Even if it feels like yesterday that your kids were celebrating their summertime freedom, back-to-school season is here. Along with checking shopping lists, stocking up on books and supplies, and preparing to get reacquainted with early wakeup calls, you may be pondering how to support your child’s brain power through school lunches and snacks that are as tasty as they are nutritionally balanced.
Healthy meals that account for key nutrients (think calcium, iron, zinc and certain vitamins) and foods including veggies and fruit have been linked to higher grades and a lower likelihood for students to be late to or absent from school. In addition, although the Centers for Disease Control and Prevention notes that breakfast is particularly foundational for student cognition, well-thought afternoon options can also help alertness, attention to detail and problem-solving skills run on all cylinders throughout the school day.
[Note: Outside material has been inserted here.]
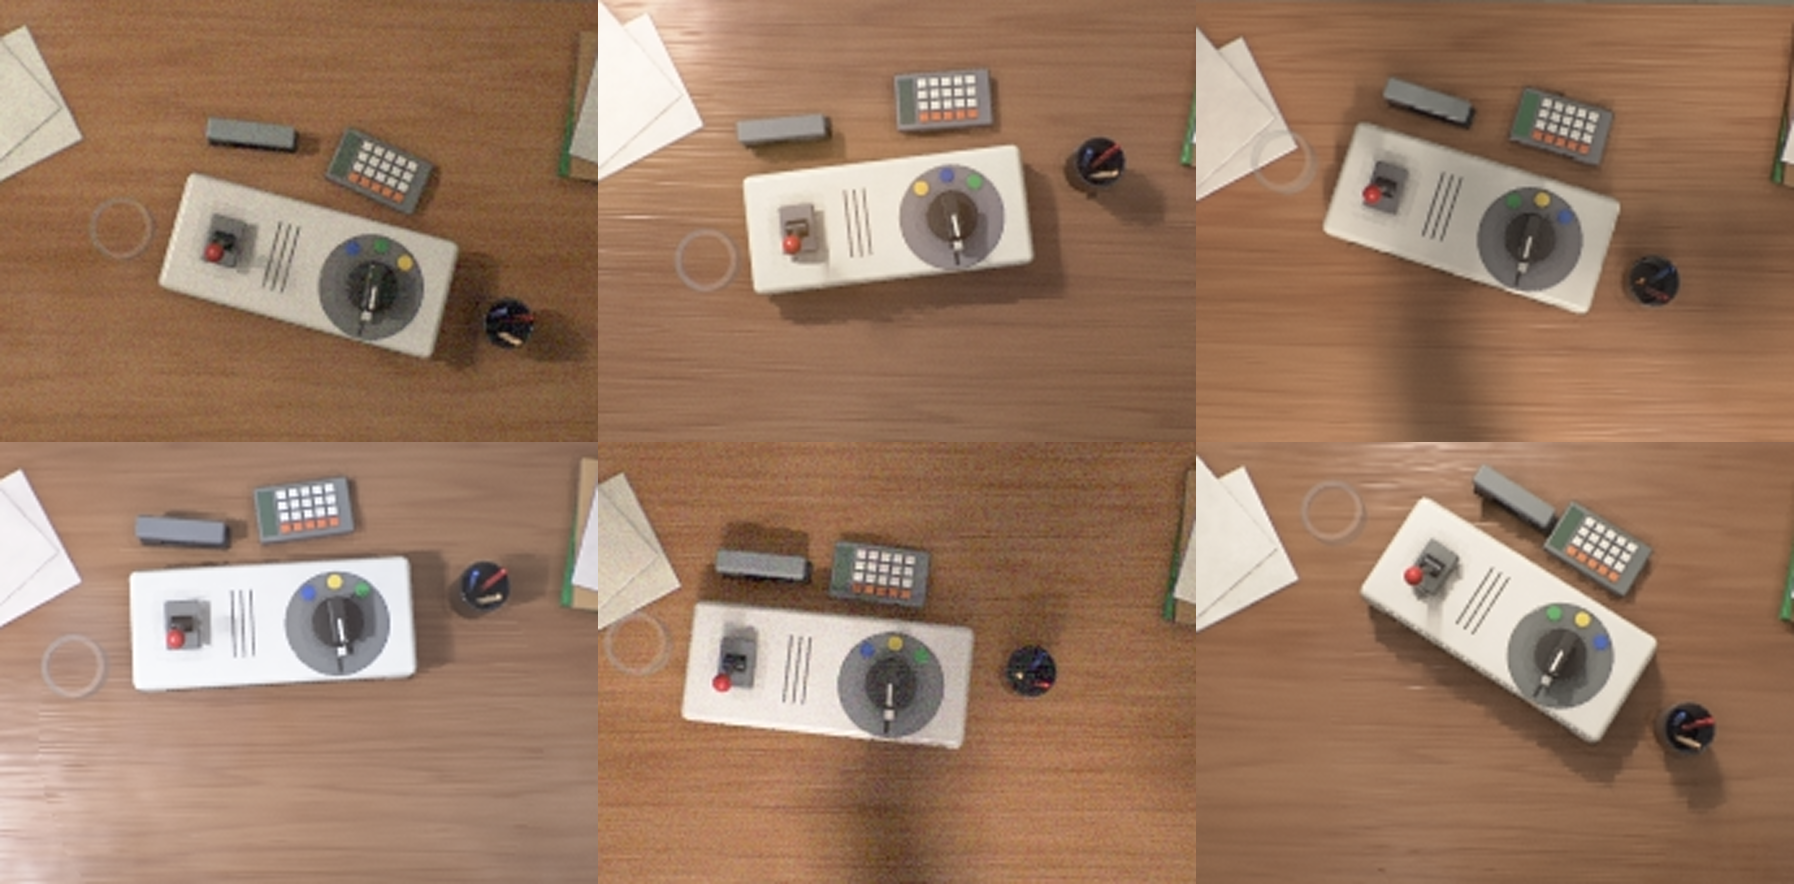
In a recent article examining how nutrition and test performance go hand-in-hand, Sean Patrick Corcoran of New York University’s Steinhardt School of Culture, Education, and Human Development told The Atlantic, “Students who eat regular, healthy meals are less likely to be tired, are more attentive in class, and retain more information.”
To assist you in creating a school lunch menu your kids will love (and that will be super-simple for you to make), members of the Rady Children’s Hospital-San Diego Clinical Nutrition team are sharing a few of their favorite, health-conscious recipes ideal for students on the go.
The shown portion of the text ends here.